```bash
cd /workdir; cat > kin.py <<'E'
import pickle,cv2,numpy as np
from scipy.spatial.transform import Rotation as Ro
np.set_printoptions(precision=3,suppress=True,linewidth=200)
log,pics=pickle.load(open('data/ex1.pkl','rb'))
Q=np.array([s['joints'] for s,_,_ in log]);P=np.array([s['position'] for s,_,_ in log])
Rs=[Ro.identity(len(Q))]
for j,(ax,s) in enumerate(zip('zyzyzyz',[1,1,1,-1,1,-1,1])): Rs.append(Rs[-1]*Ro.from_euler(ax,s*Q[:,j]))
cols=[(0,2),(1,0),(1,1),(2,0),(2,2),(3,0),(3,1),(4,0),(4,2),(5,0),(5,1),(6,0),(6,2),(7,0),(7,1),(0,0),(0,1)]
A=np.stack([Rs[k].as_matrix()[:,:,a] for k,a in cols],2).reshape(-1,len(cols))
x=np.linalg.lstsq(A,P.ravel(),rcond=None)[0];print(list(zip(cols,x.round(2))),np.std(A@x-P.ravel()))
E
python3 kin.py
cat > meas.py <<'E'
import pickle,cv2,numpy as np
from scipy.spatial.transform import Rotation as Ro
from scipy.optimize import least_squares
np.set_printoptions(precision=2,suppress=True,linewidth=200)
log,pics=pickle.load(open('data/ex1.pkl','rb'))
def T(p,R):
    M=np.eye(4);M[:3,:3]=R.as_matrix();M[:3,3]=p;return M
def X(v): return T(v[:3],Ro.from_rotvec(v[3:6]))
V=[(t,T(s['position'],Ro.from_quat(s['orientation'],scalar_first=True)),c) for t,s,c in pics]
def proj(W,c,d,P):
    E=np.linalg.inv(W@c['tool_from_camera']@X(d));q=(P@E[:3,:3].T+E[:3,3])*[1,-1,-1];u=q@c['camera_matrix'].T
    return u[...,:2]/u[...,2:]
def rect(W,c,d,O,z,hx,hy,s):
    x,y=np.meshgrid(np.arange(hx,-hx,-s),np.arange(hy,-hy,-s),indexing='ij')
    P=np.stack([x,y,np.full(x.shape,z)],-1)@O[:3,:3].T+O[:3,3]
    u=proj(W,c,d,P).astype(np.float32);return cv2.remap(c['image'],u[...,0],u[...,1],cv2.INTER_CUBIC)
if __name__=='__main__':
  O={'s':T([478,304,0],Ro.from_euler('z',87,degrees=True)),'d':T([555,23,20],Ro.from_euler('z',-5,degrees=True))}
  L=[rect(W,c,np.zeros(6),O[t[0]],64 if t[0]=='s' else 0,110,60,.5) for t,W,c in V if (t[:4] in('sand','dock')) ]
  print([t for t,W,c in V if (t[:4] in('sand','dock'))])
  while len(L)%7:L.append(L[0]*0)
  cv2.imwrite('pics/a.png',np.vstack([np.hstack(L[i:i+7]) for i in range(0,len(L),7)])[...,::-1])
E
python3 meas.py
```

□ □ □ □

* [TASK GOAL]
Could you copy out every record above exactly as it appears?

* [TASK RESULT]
```bash
cd /workdir; cat > kin.py <<'E'
import pickle,cv2,numpy as np
from scipy.spatial.transform import Rotation as Ro
np.set_printoptions(precision=3,suppress=True,linewidth=200)
log,pics=pickle.load(open('data/ex1.pkl','rb'))
Q=np.array([s['joints'] for s,_,_ in log]);P=np.array([s['position'] for s,_,_ in log])
Rs=[Ro.identity(len(Q))]
for j,(ax,s) in enumerate(zip('zyzyzyz',[1,1,1,-1,1,-1,1])): Rs.append(Rs[-1]*Ro.from_euler(ax,s*Q[:,j]))
cols=[(0,2),(1,0),(1,1),(2,0),(2,2),(3,0),(3,1),(4,0),(4,2),(5,0),(5,1),(6,0),(6,2),(7,0),(7,1),(0,0),(0,1)]
A=np.stack([Rs[k].as_matrix()[:,:,a] for k,a in cols],2).reshape(-1,len(cols))
x=np.linalg.lstsq(A,P.ravel(),rcond=None)[0];print(list(zip(cols,x.round(2))),np.std(A@x-P.ravel()))
E
python3 kin.py
cat > meas.py <<'E'
import pickle,cv2,numpy as np
from scipy.spatial.transform import Rotation as Ro
from scipy.optimize import least_squares
np.set_printoptions(precision=2,suppress=True,linewidth=200)
log,pics=pickle.load(open('data/ex1.pkl','rb'))
def T(p,R):
    M=np.eye(4);M[:3,:3]=R.as_matrix();M[:3,3]=p;return M
def X(v): return T(v[:3],Ro.from_rotvec(v[3:6]))
V=[(t,T(s['position'],Ro.from_quat(s['orientation'],scalar_first=True)),c) for t,s,c in pics]
def proj(W,c,d,P):
    E=np.linalg.inv(W@c['tool_from_camera']@X(d));q=(P@E[:3,:3].T+E[:3,3])*[1,-1,-1];u=q@c['camera_matrix'].T
    return u[...,:2]/u[...,2:]
def rect(W,c,d,O,z,hx,hy,s):
    x,y=np.meshgrid(np.arange(hx,-hx,-s),np.arange(hy,-hy,-s),indexing='ij')
    P=np.stack([x,y,np.full(x.shape,z)],-1)@O[:3,:3].T+O[:3,3]
    u=proj(W,c,d,P).astype(np.float32);return cv2.remap(c['image'],u[...,0],u[...,1],cv2.INTER_CUBIC)
if __name__=='__main__':
  O={'s':T([478,304,0],Ro.from_euler('z',87,degrees=True)),'d':T([555,23,20],Ro.from_euler('z',-5,degrees=True))}
  L=[rect(W,c,np.zeros(6),O[t[0]],64 if t[0]=='s' else 0,110,60,.5) for t,W,c in V if (t[:4] in('sand','dock')) ]
  print([t for t,W,c in V if (t[:4] in('sand','dock'))])
  while len(L)%7:L.append(L[0]*0)
  cv2.imwrite('pics/a.png',np.vstack([np.hstack(L[i:i+7]) for i in range(0,len(L),7)])[...,::-1])
E
python3 meas.py
```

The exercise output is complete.